Overview

This trial is active, not recruiting.

Conditions colorectal cancer, metastatic cancer
Treatments fluorouracil, isolated perfusion, leucovorin calcium
Phase phase 3
Sponsor Medical Research Council
Start date December 1994
Trial size 312 participants
Trial identifier NCT00002692, CDR0000064434, EU-95032, MRC-CR05

Summary

RATIONALE: Drugs used in chemotherapy use different ways to stop tumor cells from dividing so they stop growing or die. Combining more than one drug may kill more tumor cells.

PURPOSE: Randomized phase III trial to compare the effectiveness of intravenous infusion or intrahepatic infusion of fluorouracil and leucovorin in treating patients with colorectal cancer metastatic to the liver.

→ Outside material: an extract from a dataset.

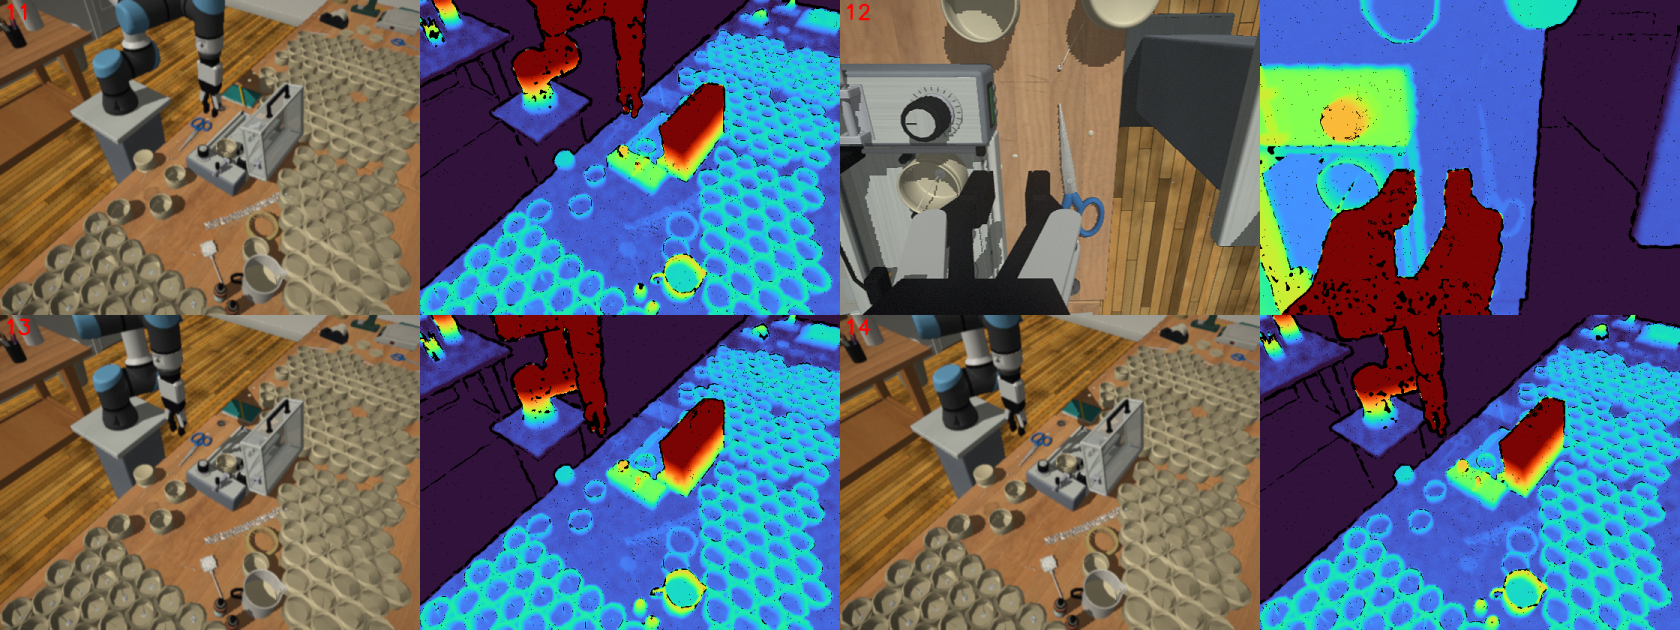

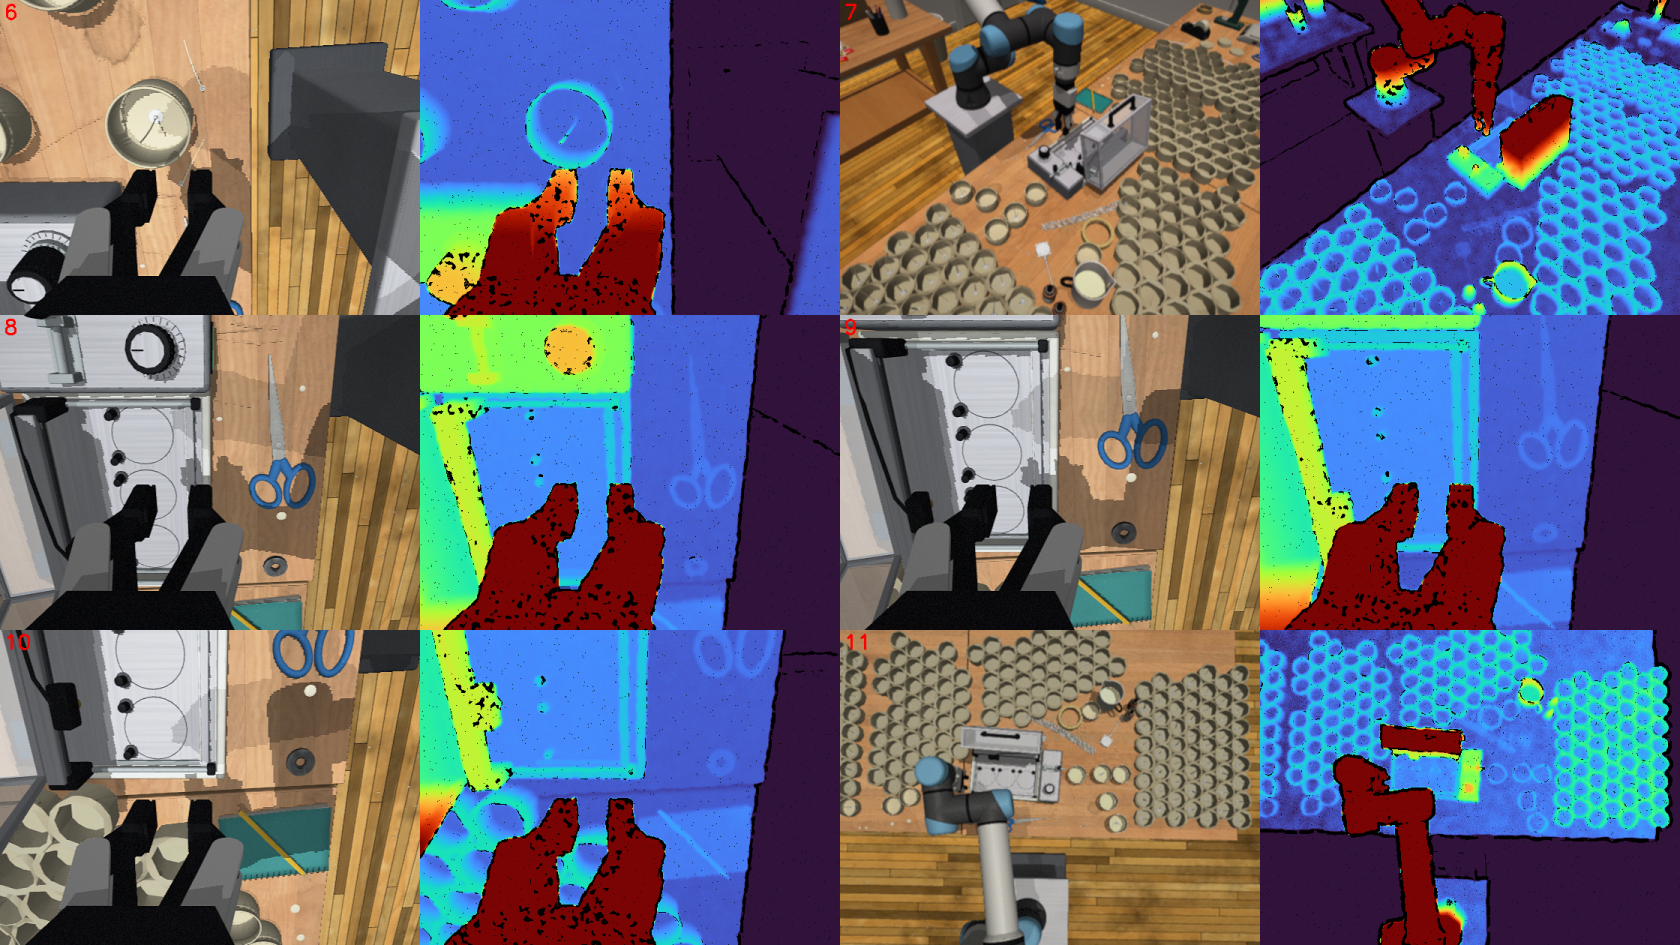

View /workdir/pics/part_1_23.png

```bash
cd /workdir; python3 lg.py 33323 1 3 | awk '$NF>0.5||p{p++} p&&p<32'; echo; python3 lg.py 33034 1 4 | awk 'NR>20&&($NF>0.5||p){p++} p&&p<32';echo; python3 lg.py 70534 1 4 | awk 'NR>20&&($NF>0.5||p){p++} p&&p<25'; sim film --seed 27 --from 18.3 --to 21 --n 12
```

United States No locations recruiting
Other Countries No locations recruiting

Study Design

Allocation randomized
Primary purpose treatment

Eligibility Criteria

Male or female participants of any age.

DISEASE CHARACTERISTICS: Histologically confirmed adenocarcinoma of the colon or rectum with metastases confined to the liver and not amenable to surgery PATIENT CHARACTERISTICS: Age: Any age Performance status: WHO 0-2 Life expectancy: More than 3 months Hematopoietic: WBC at least 3,000/mm3 Absolute neutrophil count at least 1,500/mm3 Platelet count at least 100,000/mm3 Hepatic: Bilirubin less than 3.5 mg/dL (50 micromoles/liter) Renal: Not specified Cardiovascular: No uncontrolled heart disease (e.g., congestive heart failure, angina) Other: No uncontrolled infection No other uncontrolled medical illness PRIOR CONCURRENT THERAPY: No prior fluorouracil (5-FU) for advanced disease More than 6 months since adjuvant 5-FU (e.g., in AXIS or QUASAR studies)

Additional Information

Official title A RANDOMISED TRIAL OF INTRAVENOUS VERSUS INTRAHEPATIC ARTERIAL 5-FU AND LEUCOVORIN FOR COLORECTAL LIVER METASTASES
Description OBJECTIVES: I. Compare the survival and response rates of patients with colorectal liver metastases treated with intravenous vs. intrahepatic arterial infusion of fluorouracil/leucovorin. II. Assess the effect of these 2 treatments on symptoms and quality of life of these patients. OUTLINE: Randomized study. Patients randomized to Arm II should have a preoperative hepatic angiography; at laparotomy, an intrahepatic arterial catheter is fused into the gastroduodenal artery to establish an infusion of both lobes of the liver. Arm I: Single-Agent Chemotherapy with Drug Modulation. Fluorouracil, 5-FU, NSC-19893; with Leucovorin calcium, CF, NSC-3590. Intravenous infusion. Arm II: Single-Agent Chemotherapy with Drug Modulation. 5-FU; with CF. Intrahepatic arterial infusion. PROJECTED ACCRUAL: 312 patients are expected to be randomized within 3-4 years.
Trial information was received from ClinicalTrials.gov and was last updated in December 2013.
Information provided to ClinicalTrials.gov by National Cancer Institute (NCI).